Pozisyon belgesinin sonunda WV Stahl, Alman hükümetine üç temel politika önerisinde bulundu:
-
H2Global gibi mekanizmalar için kamu fonlarının artırılması ve büyük ölçekli tedarik sözleşmelerinin yapılabilmesi için yasal ve finansal altyapının oluşturulması,
-
Çelik sektörüne özel teşvik ihalelerinin tasarlanarak hayata geçirilmesi,
-
Hidrojen tedarik sözleşmeleri için devlet destekli garantiler sunulması. Bu garantiler, federal hükümetin mevcut büyük kefalet programı kapsamında Aval kredileri, vadeli mal satış sigortaları ya da yurt içi işlemleri kapsayacak şekilde genişletilmiş H2Global gibi araçlar yoluyla sağlanabilir.

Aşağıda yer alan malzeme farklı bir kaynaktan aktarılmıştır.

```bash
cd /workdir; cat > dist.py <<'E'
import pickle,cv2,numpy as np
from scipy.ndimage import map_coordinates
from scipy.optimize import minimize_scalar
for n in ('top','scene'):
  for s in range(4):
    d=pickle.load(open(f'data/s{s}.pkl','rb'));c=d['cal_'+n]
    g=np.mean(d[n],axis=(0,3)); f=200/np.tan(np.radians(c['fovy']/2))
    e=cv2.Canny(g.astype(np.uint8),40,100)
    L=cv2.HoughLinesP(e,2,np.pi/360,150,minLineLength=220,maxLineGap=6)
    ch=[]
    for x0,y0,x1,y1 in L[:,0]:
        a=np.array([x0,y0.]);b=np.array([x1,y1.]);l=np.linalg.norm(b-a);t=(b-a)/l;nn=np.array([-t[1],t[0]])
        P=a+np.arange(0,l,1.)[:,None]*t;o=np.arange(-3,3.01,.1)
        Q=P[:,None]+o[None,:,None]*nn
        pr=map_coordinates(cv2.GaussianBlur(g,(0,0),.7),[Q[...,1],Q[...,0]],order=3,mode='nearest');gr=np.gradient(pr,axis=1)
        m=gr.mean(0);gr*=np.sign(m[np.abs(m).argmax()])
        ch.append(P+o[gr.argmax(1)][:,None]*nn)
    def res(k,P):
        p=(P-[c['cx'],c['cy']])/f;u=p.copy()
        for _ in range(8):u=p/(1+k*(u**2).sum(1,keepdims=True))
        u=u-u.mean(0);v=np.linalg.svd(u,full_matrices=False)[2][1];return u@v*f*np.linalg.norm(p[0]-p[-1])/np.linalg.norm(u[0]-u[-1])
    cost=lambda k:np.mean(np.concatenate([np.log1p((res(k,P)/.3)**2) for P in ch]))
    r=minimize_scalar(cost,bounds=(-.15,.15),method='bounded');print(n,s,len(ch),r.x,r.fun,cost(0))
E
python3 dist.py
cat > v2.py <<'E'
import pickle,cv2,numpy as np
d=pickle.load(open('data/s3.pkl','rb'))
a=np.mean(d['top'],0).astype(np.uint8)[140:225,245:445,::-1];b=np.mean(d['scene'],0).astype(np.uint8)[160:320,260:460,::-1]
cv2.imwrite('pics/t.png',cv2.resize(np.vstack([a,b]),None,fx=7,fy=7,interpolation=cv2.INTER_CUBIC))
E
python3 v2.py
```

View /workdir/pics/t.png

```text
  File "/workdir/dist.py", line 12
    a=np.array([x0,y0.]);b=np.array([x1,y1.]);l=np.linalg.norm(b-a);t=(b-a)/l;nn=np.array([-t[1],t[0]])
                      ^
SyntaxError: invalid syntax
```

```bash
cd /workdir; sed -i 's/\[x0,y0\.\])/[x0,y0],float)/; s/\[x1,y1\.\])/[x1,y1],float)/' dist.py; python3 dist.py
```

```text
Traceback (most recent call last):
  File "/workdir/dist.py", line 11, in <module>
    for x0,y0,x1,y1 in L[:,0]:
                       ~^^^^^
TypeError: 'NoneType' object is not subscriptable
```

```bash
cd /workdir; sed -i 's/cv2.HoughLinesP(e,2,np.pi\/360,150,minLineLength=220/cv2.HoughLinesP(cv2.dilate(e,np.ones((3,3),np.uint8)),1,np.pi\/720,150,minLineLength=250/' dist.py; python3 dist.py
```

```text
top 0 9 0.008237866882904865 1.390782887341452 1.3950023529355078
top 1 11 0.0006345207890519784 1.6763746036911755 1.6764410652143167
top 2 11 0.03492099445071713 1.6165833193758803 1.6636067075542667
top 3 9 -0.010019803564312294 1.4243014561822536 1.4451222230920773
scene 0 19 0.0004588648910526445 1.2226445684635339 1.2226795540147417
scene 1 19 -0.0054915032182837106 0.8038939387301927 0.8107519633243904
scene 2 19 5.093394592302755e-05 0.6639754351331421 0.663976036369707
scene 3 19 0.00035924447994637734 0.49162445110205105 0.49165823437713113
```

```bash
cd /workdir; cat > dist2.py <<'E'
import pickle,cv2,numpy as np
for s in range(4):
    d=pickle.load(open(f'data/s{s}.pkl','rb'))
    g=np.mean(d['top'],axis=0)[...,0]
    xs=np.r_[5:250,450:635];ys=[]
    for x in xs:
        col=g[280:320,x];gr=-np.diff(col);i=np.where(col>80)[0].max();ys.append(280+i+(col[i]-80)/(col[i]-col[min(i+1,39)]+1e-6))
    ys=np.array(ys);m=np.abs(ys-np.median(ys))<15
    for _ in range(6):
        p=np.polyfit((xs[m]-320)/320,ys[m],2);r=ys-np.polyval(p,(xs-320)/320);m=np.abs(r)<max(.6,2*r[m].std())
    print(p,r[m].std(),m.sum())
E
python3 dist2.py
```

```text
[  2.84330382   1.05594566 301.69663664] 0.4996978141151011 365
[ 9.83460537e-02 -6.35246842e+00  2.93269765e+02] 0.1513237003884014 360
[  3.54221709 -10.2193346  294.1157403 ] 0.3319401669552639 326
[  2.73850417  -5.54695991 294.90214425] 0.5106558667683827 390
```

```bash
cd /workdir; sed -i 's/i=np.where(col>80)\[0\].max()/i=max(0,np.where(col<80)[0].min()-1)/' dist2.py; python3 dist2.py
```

WV Stahl, çelik sanayisinin yeşil dönüşümünde hidrojenin vazgeçilmez bir rol oynadığını, ancak bu fırsatın değerlendirilebilmesi için sektör, politika ve finans kurumlarının birlikte hareket ederek yatırım ve fiyat istikrarını sağlayacak bir çerçeve oluşturması gerektiğini vurguladı.